1. Gold vs. Wages (The Real Metric)

You argued that cars are "cheaper" now because they cost fewer ounces of gold. That is academically interesting, but practically useless for a family budgeting for a vehicle.

• The Reality: In 2019, the average car cost roughly 50% of the median household income. In 2025, it’s pushing 65-70%.

• That isn't "Government Spending." That is an industry outpacing the wages of its customers.

• If Scout prices their truck based on the "Gold Standard" while their customers are paid in the "Dollar Standard," they will have a lot of unsold inventory.

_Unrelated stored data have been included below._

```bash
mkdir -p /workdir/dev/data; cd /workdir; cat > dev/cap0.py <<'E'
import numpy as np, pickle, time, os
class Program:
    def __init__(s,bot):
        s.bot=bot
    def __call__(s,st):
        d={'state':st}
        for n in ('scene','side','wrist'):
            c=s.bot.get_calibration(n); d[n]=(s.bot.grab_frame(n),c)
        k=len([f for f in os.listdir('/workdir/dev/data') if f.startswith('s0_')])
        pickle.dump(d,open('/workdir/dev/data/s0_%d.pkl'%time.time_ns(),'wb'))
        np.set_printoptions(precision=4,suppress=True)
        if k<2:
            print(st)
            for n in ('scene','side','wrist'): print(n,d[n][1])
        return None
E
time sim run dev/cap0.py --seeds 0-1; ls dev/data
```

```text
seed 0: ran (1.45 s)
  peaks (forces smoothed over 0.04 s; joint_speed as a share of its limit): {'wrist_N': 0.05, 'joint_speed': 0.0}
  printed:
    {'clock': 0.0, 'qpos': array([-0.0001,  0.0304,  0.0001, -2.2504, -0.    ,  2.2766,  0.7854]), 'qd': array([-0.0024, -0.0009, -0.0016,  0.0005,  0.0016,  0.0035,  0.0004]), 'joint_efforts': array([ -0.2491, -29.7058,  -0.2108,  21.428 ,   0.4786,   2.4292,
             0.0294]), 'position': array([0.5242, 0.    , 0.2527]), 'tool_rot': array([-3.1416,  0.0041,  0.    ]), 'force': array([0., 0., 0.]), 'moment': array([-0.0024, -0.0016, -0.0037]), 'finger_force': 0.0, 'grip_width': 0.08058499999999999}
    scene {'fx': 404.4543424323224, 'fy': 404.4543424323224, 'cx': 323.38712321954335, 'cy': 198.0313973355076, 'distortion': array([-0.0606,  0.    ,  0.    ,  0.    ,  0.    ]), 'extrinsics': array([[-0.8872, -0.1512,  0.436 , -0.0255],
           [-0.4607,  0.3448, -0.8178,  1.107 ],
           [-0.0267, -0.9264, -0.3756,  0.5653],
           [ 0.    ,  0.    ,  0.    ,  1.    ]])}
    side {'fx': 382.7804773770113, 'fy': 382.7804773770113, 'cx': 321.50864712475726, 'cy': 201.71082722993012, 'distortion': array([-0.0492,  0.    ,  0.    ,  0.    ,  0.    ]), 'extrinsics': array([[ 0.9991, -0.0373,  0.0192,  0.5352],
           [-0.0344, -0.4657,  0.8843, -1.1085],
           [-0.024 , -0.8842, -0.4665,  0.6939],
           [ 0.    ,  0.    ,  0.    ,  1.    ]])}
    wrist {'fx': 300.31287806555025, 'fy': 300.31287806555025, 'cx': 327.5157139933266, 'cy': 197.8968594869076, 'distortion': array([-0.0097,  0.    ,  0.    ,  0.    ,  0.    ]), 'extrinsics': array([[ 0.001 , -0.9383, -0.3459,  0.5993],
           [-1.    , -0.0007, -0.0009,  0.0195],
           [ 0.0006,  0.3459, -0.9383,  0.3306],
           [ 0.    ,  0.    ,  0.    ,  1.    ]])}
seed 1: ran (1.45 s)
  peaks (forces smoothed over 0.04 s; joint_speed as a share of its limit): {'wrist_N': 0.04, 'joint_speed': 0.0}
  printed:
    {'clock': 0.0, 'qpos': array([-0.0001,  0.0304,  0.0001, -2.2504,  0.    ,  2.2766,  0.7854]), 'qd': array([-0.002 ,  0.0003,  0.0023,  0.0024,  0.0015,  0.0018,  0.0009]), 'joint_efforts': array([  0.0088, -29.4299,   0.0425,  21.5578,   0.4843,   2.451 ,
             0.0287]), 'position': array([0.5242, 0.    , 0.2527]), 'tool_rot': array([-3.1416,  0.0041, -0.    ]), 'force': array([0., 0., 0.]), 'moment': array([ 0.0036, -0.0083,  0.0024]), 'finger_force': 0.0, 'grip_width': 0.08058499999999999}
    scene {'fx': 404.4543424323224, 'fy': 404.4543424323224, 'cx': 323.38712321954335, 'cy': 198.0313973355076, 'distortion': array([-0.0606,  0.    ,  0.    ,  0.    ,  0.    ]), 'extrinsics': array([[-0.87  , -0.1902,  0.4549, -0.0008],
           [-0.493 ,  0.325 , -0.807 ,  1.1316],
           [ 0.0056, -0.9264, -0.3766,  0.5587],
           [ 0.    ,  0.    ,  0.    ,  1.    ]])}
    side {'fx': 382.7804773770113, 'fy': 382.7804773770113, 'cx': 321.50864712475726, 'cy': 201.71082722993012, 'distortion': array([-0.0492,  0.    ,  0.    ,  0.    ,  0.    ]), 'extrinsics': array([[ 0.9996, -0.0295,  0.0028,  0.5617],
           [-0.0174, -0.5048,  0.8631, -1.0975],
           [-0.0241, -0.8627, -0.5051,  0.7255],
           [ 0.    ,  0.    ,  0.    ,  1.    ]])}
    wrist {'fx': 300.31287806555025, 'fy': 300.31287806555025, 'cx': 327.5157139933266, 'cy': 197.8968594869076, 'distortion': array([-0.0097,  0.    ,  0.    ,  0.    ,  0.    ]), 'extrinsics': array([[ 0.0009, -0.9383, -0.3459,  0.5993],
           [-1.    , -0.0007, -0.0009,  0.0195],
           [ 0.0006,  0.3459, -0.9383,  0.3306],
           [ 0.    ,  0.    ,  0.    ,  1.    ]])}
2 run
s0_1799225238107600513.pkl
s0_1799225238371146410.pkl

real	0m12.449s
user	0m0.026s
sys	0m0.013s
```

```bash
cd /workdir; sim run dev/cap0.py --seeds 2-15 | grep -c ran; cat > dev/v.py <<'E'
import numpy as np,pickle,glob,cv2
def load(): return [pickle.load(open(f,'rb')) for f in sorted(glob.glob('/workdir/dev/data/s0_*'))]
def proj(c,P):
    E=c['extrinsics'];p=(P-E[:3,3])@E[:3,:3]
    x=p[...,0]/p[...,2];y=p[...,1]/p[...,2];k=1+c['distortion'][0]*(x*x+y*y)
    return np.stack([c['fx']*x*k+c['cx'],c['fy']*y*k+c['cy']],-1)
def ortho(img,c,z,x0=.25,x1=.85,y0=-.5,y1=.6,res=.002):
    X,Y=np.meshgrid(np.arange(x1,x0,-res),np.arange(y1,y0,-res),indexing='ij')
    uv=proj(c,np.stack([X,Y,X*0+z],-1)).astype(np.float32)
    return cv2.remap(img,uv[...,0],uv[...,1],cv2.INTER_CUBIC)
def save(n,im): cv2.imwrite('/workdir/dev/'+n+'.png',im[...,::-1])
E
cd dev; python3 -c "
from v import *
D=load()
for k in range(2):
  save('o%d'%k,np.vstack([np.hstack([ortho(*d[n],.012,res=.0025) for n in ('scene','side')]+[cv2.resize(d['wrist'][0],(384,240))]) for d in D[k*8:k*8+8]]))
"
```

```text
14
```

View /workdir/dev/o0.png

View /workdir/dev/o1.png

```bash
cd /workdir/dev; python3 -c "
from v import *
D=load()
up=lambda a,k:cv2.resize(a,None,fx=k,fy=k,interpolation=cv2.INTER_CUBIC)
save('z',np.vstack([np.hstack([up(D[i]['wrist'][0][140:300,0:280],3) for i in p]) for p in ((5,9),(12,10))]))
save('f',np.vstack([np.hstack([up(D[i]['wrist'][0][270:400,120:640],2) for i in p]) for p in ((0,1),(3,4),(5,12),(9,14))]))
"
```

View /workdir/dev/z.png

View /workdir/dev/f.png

2. The "Slave Labor" Distraction

On the China point: I am not defending their human rights record or labor practices. Those are serious issues. But it is dangerous and lazy to dismiss their $20,000 cost advantage entirely as "slave labor and pollution."

• Automation: The Xiaomi factory is over 90% automated. Robots don't get paid wages, whether they are in Beijing or South Carolina.

• Supply Chain: They control the battery minerals and processing. That is a strategic advantage, not just a labor one.

• If we dismiss their $42k EVs as just "cheating," we blind ourselves to the fact that they have vertically integrated better than we have. Scout needs to match that efficiency (via VW Group scale), not just complain about it.


3. The "Tesla Path" is a Trap

You mentioned Scout has to follow the Tesla path (High Price -> Low Price).

• Tesla (2012): Launched into a vacuum. They had zero competition, so they could charge an "Early Adopter Tax."

• Scout (2027): Launches into a shark tank. Rivian, Ford, and Chevy will already be fighting for the $45k space.

• If Scout tries to charge a "2012 Tesla Premium" in a "2027 Commoditized Market," the market won't care about their debt burden. Consumers don't pay extra just to help a company pay off its R&D loans; they pay for value.


The Bottom Line

I’m not asking for magic. I’m asking Scout to read the room. You can blame Congress, the Fed, or the gold standard all you want. But if the average American guy—the guy the Scout brand was built for—can’t afford the truck because his wages didn't go up 7% a year, he isn't going to buy it. And Scout needs him to buy it.
I think Scout has read the room. I also think blaming the car manufacturer is incorrect just as blaming home builders. Businesses all deserve to be successful and it doesn’t start at the top but rather from the bottom. Lumber prices spike-tariffs, whatever, so the commodity price goes up. Then there is back and forth negotiating by the builders. There is over 6,000 components to an average house so if/when every supplier raises their prices the builder only absorbs so much. Once prices go up they rarely come down-that is historic trend. Surely the auto industry suffers the same process. And steel is all over the price. So now the vehicle manufacturer is at the mercy of every supplier while they buffer and hedge their pricing. Scout is looking to lock costs and materials now and won’t really need them for a year. A month or so ago my steel supplier wouldn’t hold their quote more than 48 hours because their wholesaler was doing same to them. Imagine what is happening with all these parts and pieces as vendors are holding their prices a year out. Of course things are inflated but I think you are looking to take the head of the messenger rather than the sender.
I’m also now believing you just like debating and will argue every point offered just to be right. Ultimately sparring partners like me are simply blocking you as I’d rather interact with the members on this forum and learn new info over reacting to a member who has chosen to challenge every single person who offers their opinion. I enjoy a good debate but this has just become repetitive with no divergence in sight.